Señores legisladores y señoras legisladoras: volvemos a la pregunta que hace seis años se le hacía al entonces presidente Felipe Calderón: ¿El Estado mexicano está o no en guerra, lucha, combate —o como se quiera llamar—, en contra del crimen organizado?
Si la respuesta es afirmativa, como la realidad lo exige, entonces tendríamos que volver a preguntar: ¿Por qué el Congreso actúa como si nada sucediera, y qué razones hay para que no cuente con la información de inteligencia que debe proporcionarle Cisen, la Secretarías de Defensa, Marina, Seguridad Pública y la PGR?
La presencia en el Senado de personajes vinculados a la organización criminal Los Caballeros Templarios descubiertos por la excandidata del PAN al gobierno de Michoacán y hoy senadora, Luisa María Calderón, vuelve a poner en evidencia la desarticulación que existe entre instituciones estratégicas para frenar la penetración del narcotráfico.
Los senadores abrieron la puerta a los amigos y parientes de La Tuta por ¿ingenuidad, desinformación o porque desde adentro alguien les facilitó el acceso? El tema no es baladí, sobre todo porque la estrategia del crimen organizado no sólo consiste en vender droga o en contar con un arsenal superior al del Ejército, sino en escalar posiciones políticas, cada vez más altas.
¿Apenas nacieron ayer los legisladores o saben que muchos alcaldes y diputados de distintos Congresos responden a los intereses de los cárteles que patrocinaron sus campañas?
Extraña que, ante una evidencia tan brutal, el Congreso federal no haya sido el primero en desarrollar y aplicar un severo protocolo para que senadores y diputados tengan la seguridad de que no se van a sentar a escuchar y atender las peticiones de embajadores del crimen.
Si se mira bien, el hecho es muy delicado por indicar dos cosas: primero, que la delincuencia tiene más información que el Congreso.

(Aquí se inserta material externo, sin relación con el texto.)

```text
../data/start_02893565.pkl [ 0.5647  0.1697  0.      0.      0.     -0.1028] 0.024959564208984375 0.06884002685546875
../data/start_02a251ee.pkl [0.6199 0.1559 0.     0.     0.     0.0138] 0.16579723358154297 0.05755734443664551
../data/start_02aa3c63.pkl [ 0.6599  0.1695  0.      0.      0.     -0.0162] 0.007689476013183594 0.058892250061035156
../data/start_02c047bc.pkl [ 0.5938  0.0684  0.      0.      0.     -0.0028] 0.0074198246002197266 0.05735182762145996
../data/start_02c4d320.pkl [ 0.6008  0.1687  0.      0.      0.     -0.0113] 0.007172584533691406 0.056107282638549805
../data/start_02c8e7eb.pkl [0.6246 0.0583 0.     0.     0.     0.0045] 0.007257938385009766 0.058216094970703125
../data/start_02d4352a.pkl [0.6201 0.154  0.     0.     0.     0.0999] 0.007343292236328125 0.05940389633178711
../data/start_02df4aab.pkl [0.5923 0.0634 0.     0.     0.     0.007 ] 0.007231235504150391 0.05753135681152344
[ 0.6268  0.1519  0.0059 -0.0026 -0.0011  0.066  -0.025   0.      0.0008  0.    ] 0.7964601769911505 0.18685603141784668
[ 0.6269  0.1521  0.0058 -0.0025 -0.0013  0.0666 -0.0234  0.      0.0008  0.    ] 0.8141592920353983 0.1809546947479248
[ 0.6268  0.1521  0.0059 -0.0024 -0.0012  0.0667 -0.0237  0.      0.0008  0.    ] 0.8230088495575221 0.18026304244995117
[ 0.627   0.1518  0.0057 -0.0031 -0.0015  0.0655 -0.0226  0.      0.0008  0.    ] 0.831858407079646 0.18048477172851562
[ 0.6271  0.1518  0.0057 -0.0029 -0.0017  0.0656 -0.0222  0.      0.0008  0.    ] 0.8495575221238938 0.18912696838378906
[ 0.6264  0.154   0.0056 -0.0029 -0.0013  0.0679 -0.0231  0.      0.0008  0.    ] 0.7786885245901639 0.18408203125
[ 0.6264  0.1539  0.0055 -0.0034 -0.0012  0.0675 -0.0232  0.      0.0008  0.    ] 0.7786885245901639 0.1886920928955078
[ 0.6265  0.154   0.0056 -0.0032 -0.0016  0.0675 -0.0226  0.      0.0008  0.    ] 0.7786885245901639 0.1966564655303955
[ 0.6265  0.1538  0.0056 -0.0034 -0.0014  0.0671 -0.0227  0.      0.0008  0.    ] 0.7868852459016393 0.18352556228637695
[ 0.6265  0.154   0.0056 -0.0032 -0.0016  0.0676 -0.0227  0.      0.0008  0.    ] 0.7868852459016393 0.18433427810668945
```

Es decir, losTemplarios estaban convencidos de que los senadores no tenían información sobre su existencia o modus operandi y que, en consecuencia, podían violar sin problema alguno los filtros.
En segundo lugar, el caso revela la sofisticación cada vez mayor de los cárteles. Ahora ya no sólo buscan dominar municipios, barrios, rutas o regiones, sino penetrar los Poderes de la federación.
Pero el caso obliga a otras reflexiones.
La senadora Luisa María Calderón sigue operando más con las vísceras que con la razón. Si, efectivamente, ella tenía conocimiento desde hace un mes de la presencia de Tito Fernández, supuesto integrante del grupo de La Tuta, y de otros delincuentes en el Senado de la República, ¿por qué no lo denunció?
La respuesta parece ser simple. Seguramente quería contar con alguna fotografía o grabación que le permitiera golpear a sus adversarios.
Sin embargo, si la más reciente información se confirma: la responsabilidad de haber introducido a los Templarios en el Senado no recae en algún priista —objeto de las pesadillas más amargas de la hermana de Felipe Calderón—sino en la senadora por el PRD Iris Vianey.
¿Y quién es esa senadora? Nada menos que una joven michoacana de Apatzingán, criticada por tener ciertas conductas frívolas como la de posar y subir fotografías al muro de Facebook para mostrar, por ejemplo, cómo “iguanea” —según sus palabras— en la Rumorosa de Baja California.
En redes sociales es frecuentemente criticada por estar más interesada en “iguanear” —ponerse al sol— que por tratar de resolver los serios problemas económicos y de seguridad que vive con severidad su estado.
La presencia, cierta o falsa, de Templarios en el Senado tendría que obligar a los mismos legisladores a construir, junto con el gabinete de Seguridad, algún tipo de estrategia para impedir que el crimen se infiltre y busque apoderarse de los centros neurálgicos de decisión política.